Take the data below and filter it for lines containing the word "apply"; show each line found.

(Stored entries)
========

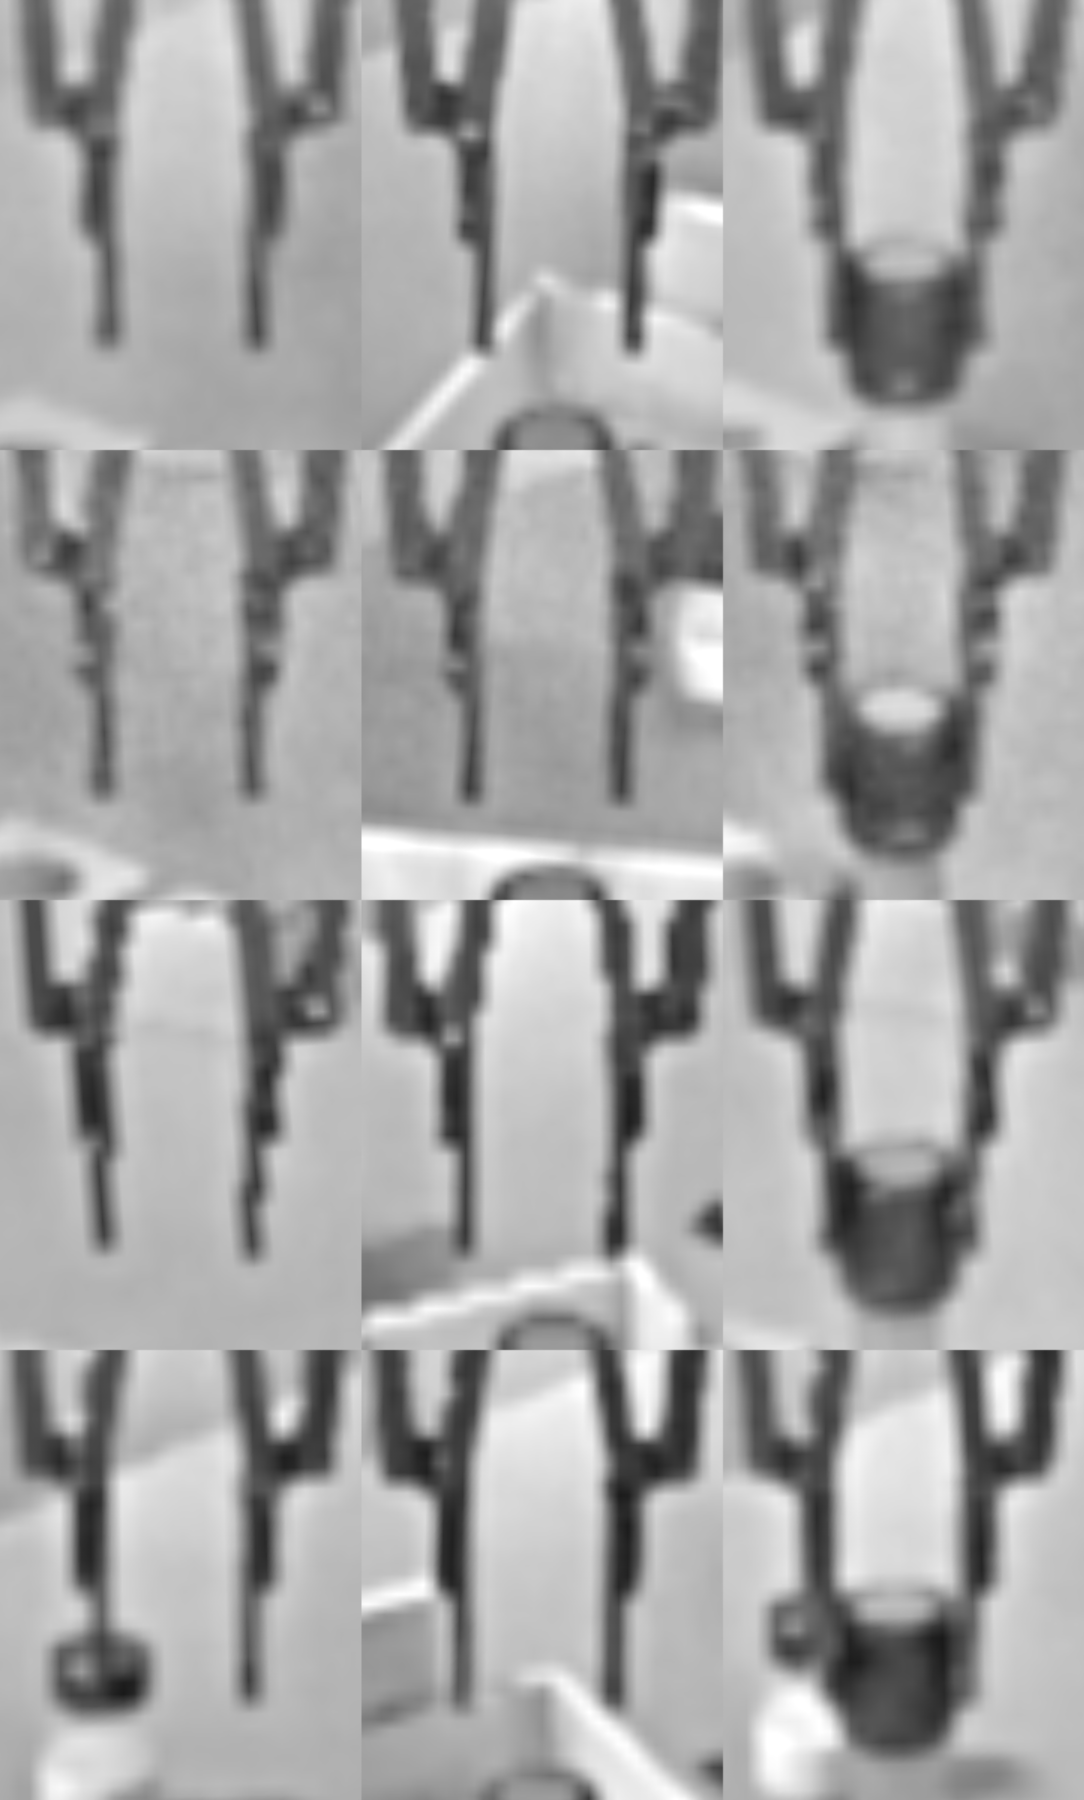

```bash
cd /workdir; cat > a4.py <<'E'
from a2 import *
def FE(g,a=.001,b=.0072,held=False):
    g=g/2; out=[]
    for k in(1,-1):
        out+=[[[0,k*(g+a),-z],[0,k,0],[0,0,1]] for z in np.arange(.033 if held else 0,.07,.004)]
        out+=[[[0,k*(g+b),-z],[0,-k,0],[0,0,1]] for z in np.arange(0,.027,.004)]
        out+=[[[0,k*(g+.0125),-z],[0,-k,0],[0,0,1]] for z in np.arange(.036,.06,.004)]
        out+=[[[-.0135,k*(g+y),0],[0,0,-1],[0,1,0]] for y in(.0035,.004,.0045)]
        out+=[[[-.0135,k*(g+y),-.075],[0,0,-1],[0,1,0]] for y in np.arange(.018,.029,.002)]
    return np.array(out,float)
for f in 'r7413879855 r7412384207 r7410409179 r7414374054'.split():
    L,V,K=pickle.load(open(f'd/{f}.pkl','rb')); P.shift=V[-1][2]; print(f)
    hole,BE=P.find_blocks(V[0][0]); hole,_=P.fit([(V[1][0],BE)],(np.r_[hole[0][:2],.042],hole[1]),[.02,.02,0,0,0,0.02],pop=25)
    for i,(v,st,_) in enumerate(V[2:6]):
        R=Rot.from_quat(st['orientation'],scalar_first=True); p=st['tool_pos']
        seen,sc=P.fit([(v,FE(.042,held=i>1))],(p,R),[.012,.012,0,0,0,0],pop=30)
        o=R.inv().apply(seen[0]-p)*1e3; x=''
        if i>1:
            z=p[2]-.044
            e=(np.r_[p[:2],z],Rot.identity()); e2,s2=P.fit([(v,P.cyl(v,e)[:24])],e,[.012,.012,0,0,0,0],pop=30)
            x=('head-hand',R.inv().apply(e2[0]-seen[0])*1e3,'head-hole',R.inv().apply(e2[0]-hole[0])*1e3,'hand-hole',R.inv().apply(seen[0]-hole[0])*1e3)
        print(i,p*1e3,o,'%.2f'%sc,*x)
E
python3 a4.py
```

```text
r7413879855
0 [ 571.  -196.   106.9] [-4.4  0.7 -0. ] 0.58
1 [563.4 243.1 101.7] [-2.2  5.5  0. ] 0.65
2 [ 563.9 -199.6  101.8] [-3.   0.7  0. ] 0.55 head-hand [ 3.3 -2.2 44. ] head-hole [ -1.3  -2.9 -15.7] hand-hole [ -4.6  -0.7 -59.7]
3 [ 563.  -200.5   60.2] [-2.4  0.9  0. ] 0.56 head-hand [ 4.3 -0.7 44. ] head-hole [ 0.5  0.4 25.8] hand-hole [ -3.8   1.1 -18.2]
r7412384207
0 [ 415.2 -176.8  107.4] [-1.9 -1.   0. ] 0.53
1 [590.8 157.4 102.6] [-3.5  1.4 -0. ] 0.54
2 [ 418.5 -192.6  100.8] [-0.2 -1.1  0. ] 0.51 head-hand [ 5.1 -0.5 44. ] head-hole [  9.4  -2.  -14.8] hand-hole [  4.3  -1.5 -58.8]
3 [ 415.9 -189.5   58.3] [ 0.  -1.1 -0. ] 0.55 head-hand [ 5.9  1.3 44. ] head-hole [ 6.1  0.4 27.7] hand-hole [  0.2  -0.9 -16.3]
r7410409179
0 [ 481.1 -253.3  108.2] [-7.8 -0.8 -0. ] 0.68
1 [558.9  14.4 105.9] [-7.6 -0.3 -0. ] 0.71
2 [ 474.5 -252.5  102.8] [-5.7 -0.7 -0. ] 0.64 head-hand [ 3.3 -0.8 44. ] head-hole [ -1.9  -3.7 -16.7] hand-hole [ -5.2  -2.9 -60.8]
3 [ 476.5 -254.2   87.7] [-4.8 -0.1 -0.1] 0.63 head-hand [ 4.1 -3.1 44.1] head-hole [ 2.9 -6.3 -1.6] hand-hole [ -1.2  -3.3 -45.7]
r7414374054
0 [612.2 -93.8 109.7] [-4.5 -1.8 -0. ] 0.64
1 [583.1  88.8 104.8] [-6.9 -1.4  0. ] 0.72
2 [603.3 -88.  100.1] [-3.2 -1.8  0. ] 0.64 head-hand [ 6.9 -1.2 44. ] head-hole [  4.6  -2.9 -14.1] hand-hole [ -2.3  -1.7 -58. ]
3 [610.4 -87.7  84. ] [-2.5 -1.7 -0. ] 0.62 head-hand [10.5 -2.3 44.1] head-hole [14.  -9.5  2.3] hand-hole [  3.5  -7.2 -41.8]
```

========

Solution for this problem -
        o=R.inv().apply(seen[0]-p)*1e3; x=''
            x=('head-hand',R.inv().apply(e2[0]-seen[0])*1e3,'head-hole',R.inv().apply(e2[0]-hole[0])*1e3,'hand-hole',R.inv().apply(seen[0]-hole[0])*1e3)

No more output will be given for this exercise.